What about a wheat-less Eucharist?

The suggestion to make hosts from rice is no good. The Eucharist can only be confected from wheat bread. Nothing else. No raison bread. Not even barley bread. Not rice bread. Wheat bread. This relates to the Jewish symbolism relating to wheat in the Old Testament – but that’s a whole different post.
From an article found here http://www.catholicbookwriter.com/goldenarrow/catholic/catholic-celiac-conundrum/

How can a transubstantiated host, which is no longer bread, still act like wheat in the human body?
While the entire substance of bread has indeed been transubstantiated into the entire substance of Christ (Body, Blood, Soul, Divinity) such that the bread and wine cease to exist, their appearances remain, and those appearances act upon the senses just as the substance that they properly belong to naturally would. We sometimes say that Body and Blood of Christ are veiled by the appearances of bread and wine but ‘appearances’ means more than just what we see. The metaphysical term that the Church has employed to more accurately define ‘appearances’ is ‘Accidents’, which means those nonessential properties[10] that exist in another thing. So those remaining (or attached) appearances (or accidents) belonging to wheat and wine do act upon the senses, are measurable, and do bring about the effects natural to the substance to which they belong. So the Eucharist looks like bread and wine, tastes like bread and wine, and acts like bread and wine, but in substance it is fully Christ and Christ only.

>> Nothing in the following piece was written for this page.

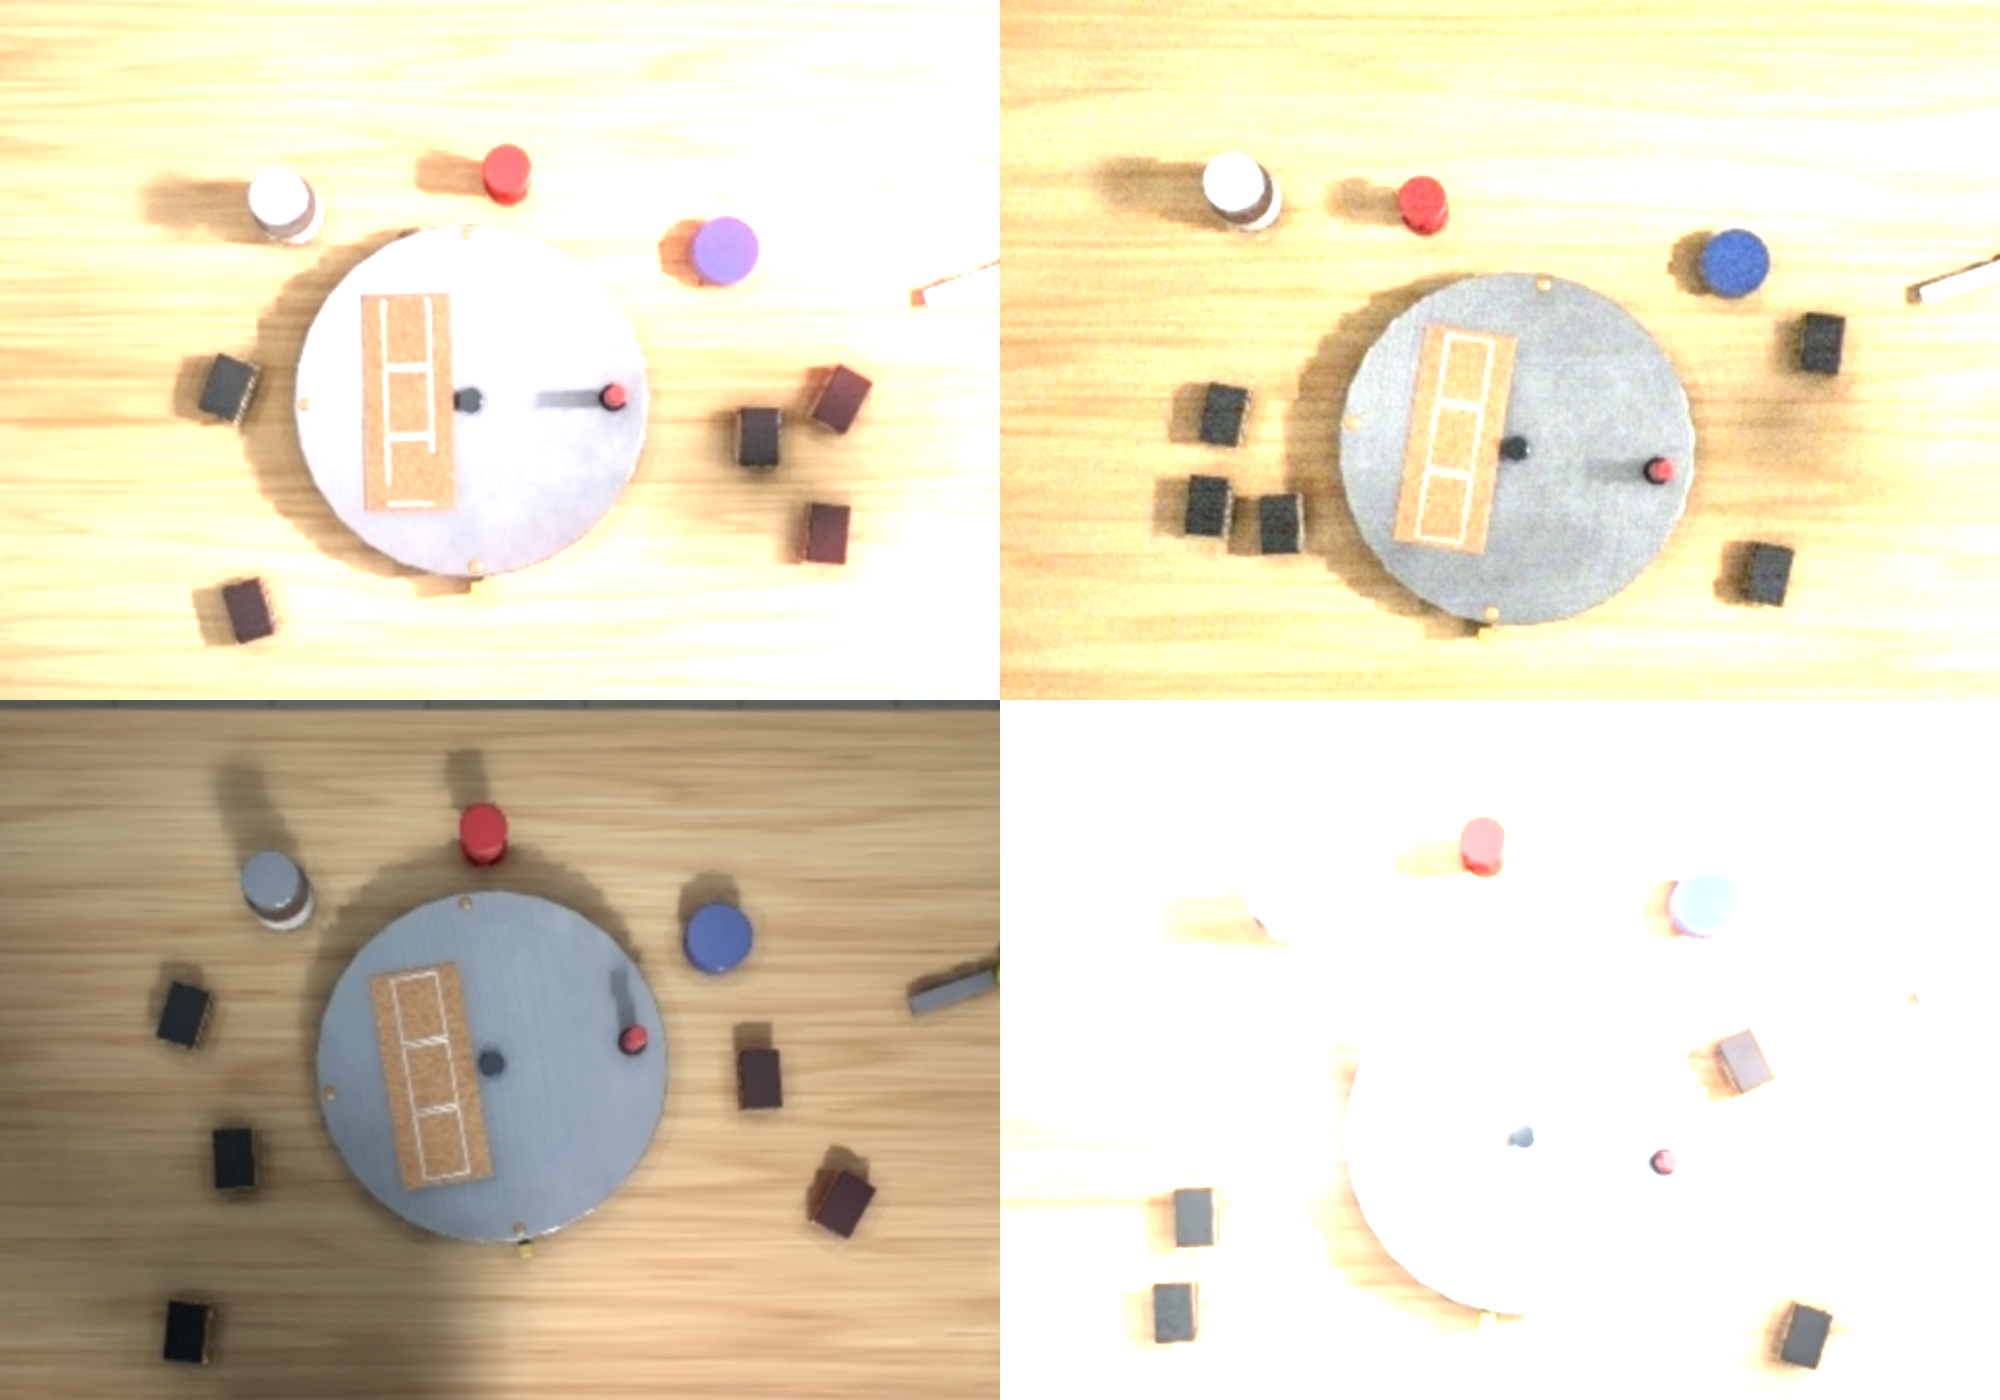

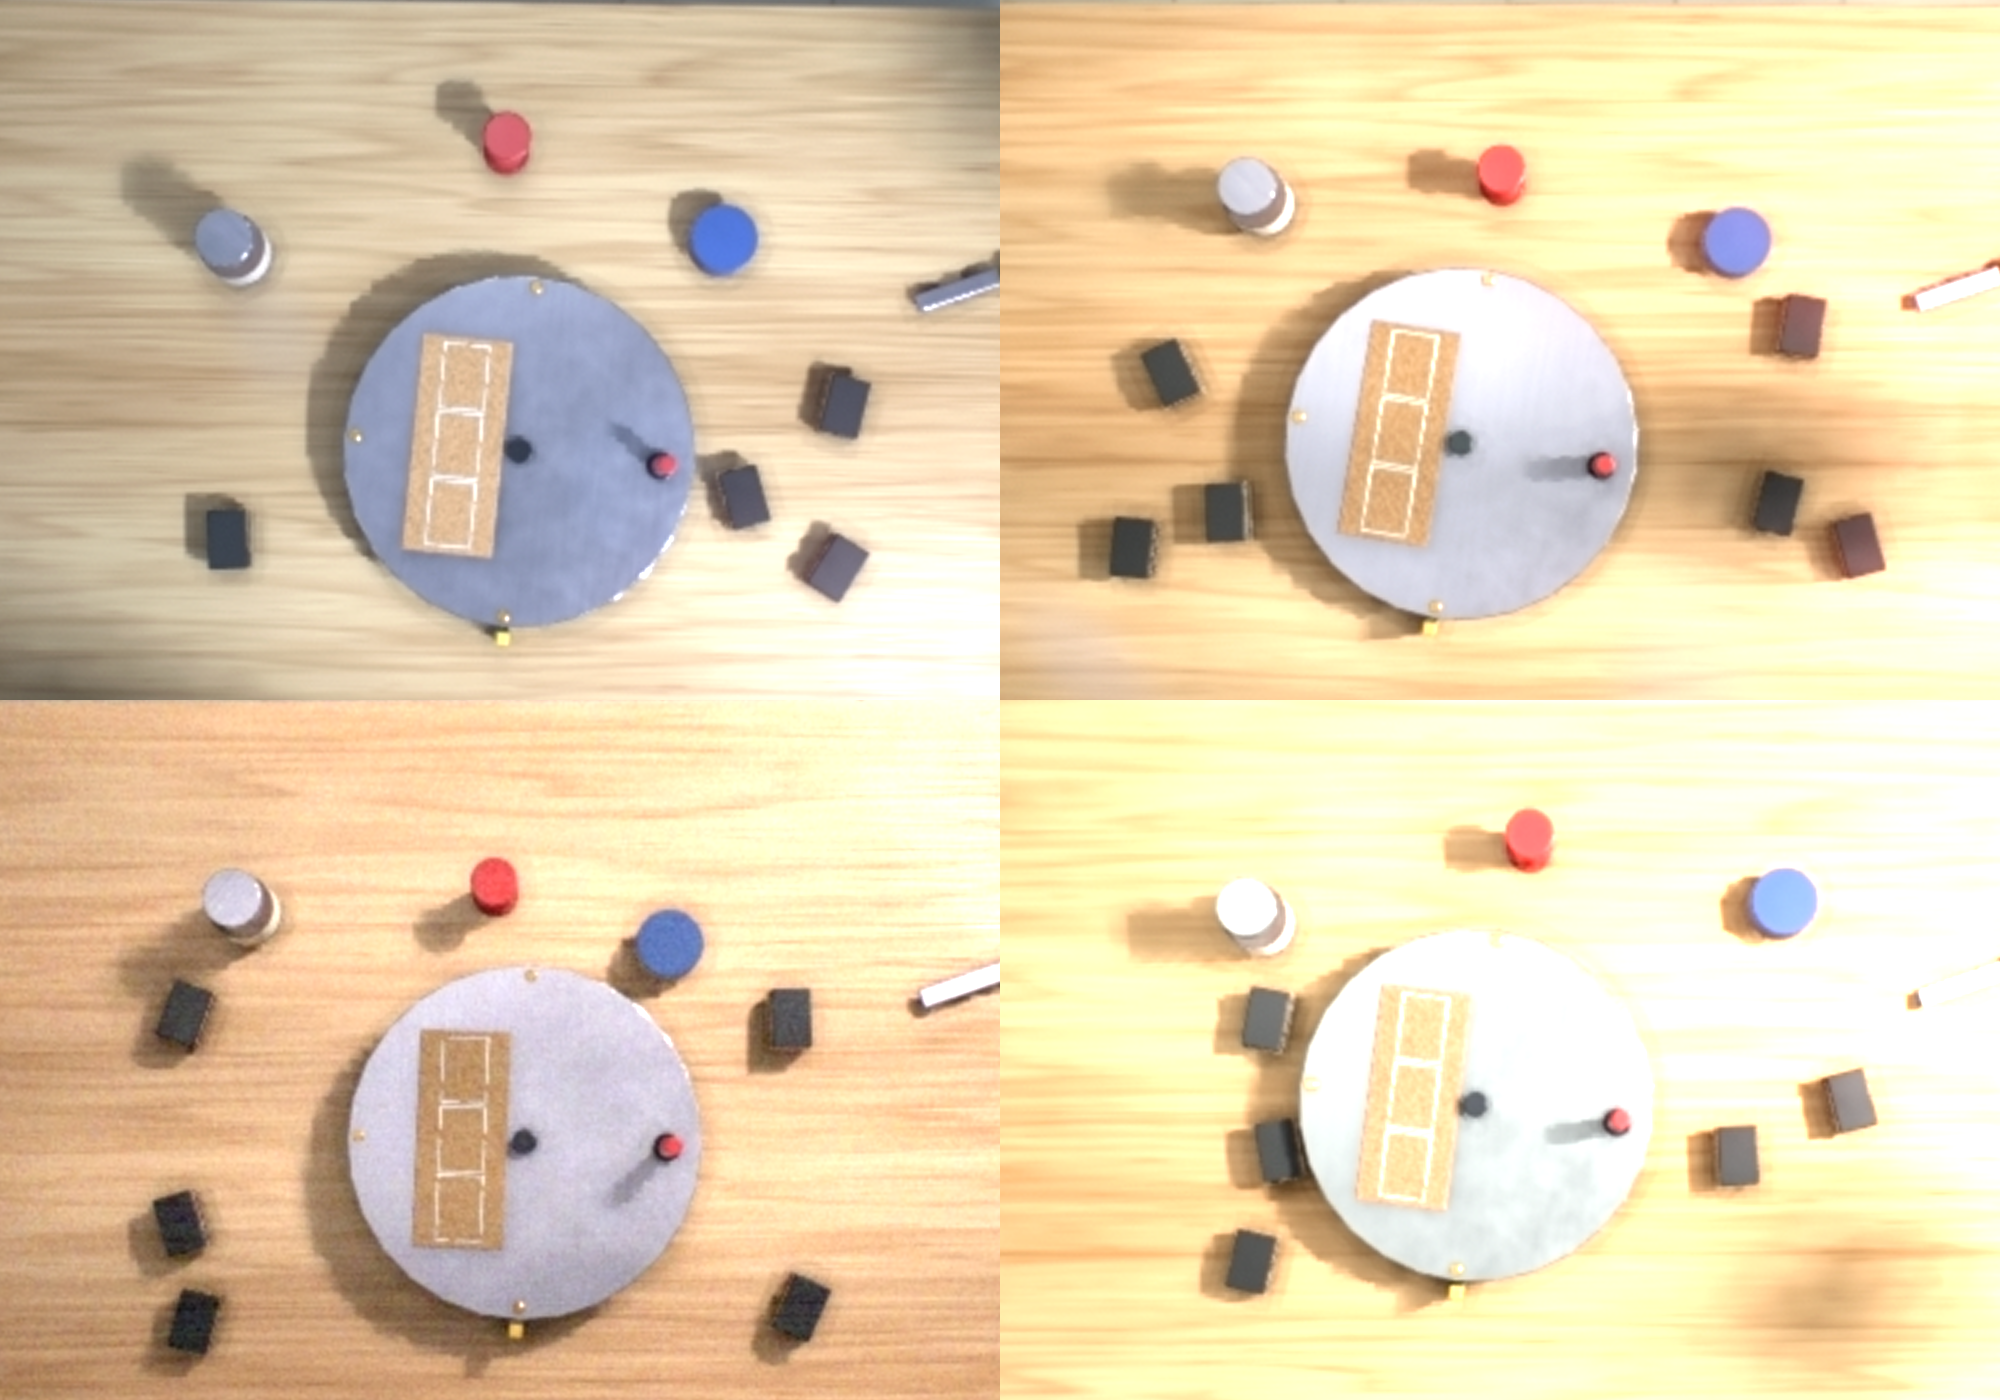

and here is a very good explanation: http://www.catholic-legate.com/Apologetics/TheSacraments/Articles/TransubstantiationExplained.aspx

here is the extended quote from the above link:

Responding to an inquiry from a Ministry Assistant at Calvary Chapel, Mark Bonocore shares the Catholic understanding of transubstantiation.
Please allow me to introduce myself to you.  My name is Dan Hickling and I serve here at Calvary Chapel as Pastor Bob Coy's Ministry Assistant.  Here are a couple of actual quotes taken from the 1994 English edition of the Catechism of the Catholic Church.
Article #1374. In the most blessed sacrament of the Eucharist "the body and blood, together with the soul and divinity, of our Lord Jesus Christ and, therefore, the whole Christ is truly, really and substantially contained…It is a substantial presence by which Christ, God and man, makes himself wholly and entirely present."
Article #1374. By the consecration of the bread and wine there takes place a change in the whole substance of the bread into the substance of the body of Christ our Lord and of the whole substance of the wine into the substance of his blood.
This change the holy Catholic Church has fittingly called transubstantiation.  Notice the words chosen by the Vatican to define transubstantiation: Substantially: of a corporeal or material nature, pertaining to the substance, matter, or material of a thing.  Wholly: entirety, totality, the whole amount, extent, to involve all.  Entirely: fully and completely (above definitions taken from Webster's Encyclopedic Unabridged Dictionary).  It's very clear what the Roman Catholic Church is saying.  The elements actually become on every level (including the physical) the body and blood of Jesus Christ.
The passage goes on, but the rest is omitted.